Figure 4.7: Uniform prior on RLdata500. Posterior diagnostic plots for our proposed method with uniform clustering prior with \((a,b)=(1, 99)\) and \((S_{max}, S_{cut}) = (30, 10)\). The left plot shows the trace plot of the latent ``population" size that are estimated for 90000 Gibbs samples for the RLdata500 data set. The right plot shows the posterior density of the number of distinct individuals in the sample for the RLdata500 data set under the proposed methodology, along with the posterior mean of 446.15 (black line), true value of 450 (red line) and 95% credible interval of [444, 448] (blue dashed line).

Uniform prior on RLdata500. Convergence diagnostic plot for the number of distortions in each attribute along the Markov Chain.

Figure 4.8: Uniform prior on RLdata500. Convergence diagnostic plot for the number of distortions in each attribute along the Markov Chain.

Uniform prior on RLdata500. Performance of proposed method (Uniform) on RLdata500. 90,000 iterations of Gibbs sampler were executed.

Figure 4.9: Uniform prior on RLdata500. Performance of proposed method (Uniform) on RLdata500. 90,000 iterations of Gibbs sampler were executed.

Figure 4.7 shows the posterior density of the population size under the model, with lines indicating predicted mean, true mean, and 95% credible interval. Figure 4.9 shows the evaluation metrics for all the experiments that we conducted under the uniform prior.

Turning to convergence diagnostics, we did not see any signs of a lack of convergence under the Uniform prior after 90,000 iterations of the Gibbs sampler. Notice that the Uniform prior also converged much slower than the PYP prior in the application to this data set. Figure 4.8 shows the number of distortions for each attribute versus the Gibbs sampler. We notice that the number of distortions remain below 10% in the categorical fields, birth year, month, and day. The number of distortions are still higher for the string fields, but under the uniform prior, the numbers were even reduced from that of the DP prior. The model with the uniform prior was able to achieve high precision and recall in all experiments. The highest precision and recall achieved was 0.909 and 1 under the best configuration. The posterior mean population was relatively close to the truth, and the model consistently underestimated the true value. Posterior standard errors remained low. Runtime again varied depending on the maximum similarity allowed in the Levenshtein similarity function and the threshold for truncation.

4.4 Discussion of Application on RLdata500

In this section, we briefly summarize our results on the RLdata500 data set.
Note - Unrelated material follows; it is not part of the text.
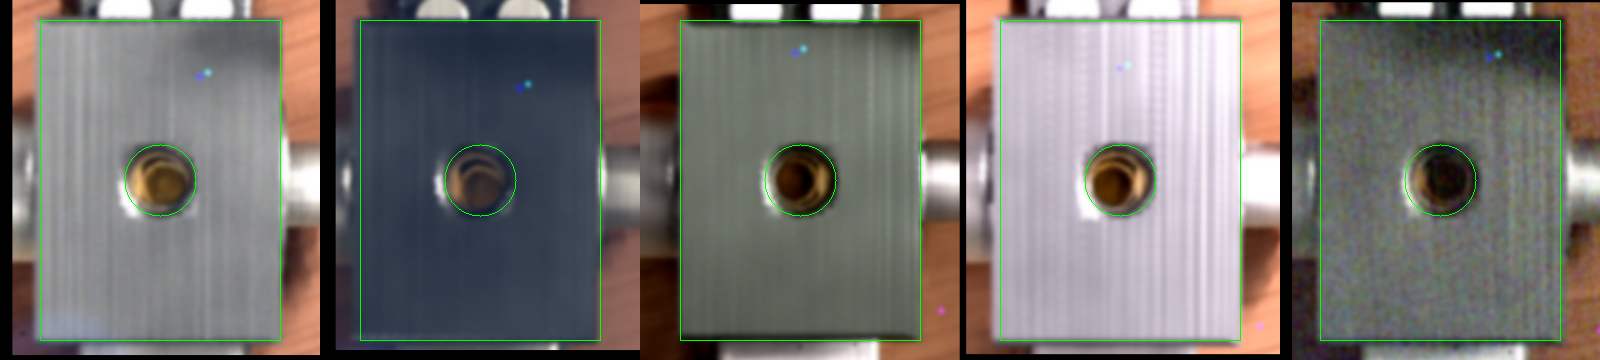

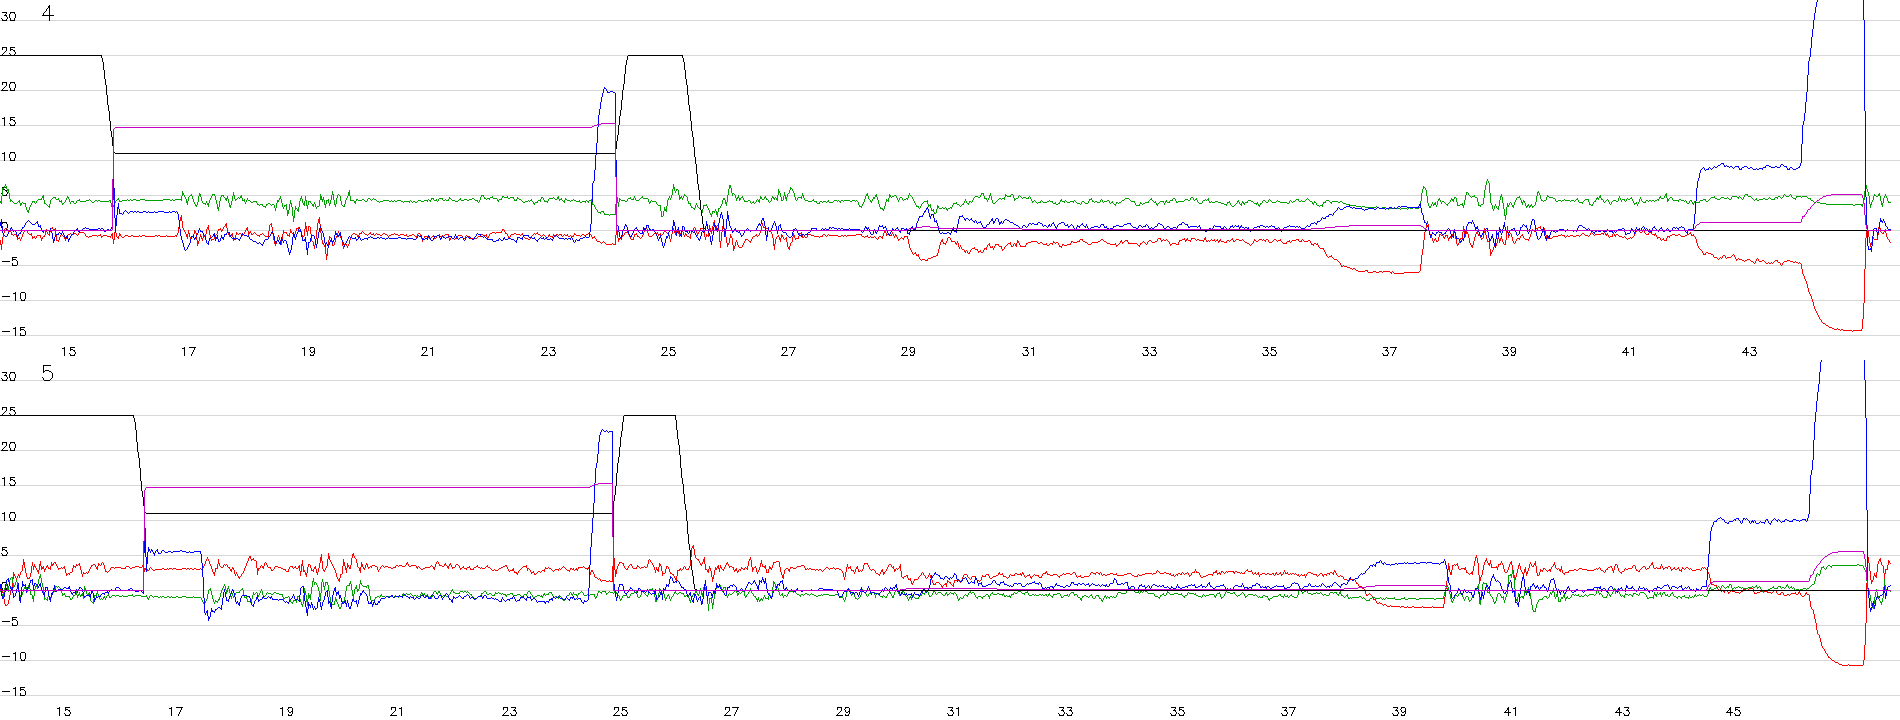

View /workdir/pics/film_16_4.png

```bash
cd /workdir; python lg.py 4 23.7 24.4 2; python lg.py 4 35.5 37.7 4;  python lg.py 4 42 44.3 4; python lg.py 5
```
Under the best settings described in Section 4.3, the PYP prior overall performs the best in terms of the precision (1), recall (0.98) with a 95 percent credible interval of [451, 457]. There is a tendency for the PYP to slightly overestimate the true value of number of unique records, whereas the DP and Uniform prior consistently underestimate the true value. All methods tend to have a balance between the recall and precision, which is a desired property in the field of entity resolution. In terms of computational complexity, the uniform prior is the slowest to mix, which is not unexpected given the fact that we are starting from a very unlikely configuration of the linkage structure. This results in the Gibbs sampler to need to be run for much longer compared to the PYP or DP prior. For example, if we have some idea about the true number of clusters of the existing population apriori, we are able to provide guidance regarding the two unknown parameters of the PYP prior. We are able to provide similar guidance for the DP prior. This in turn allows for faster mixing and a faster computational time of the Gibbs sampler.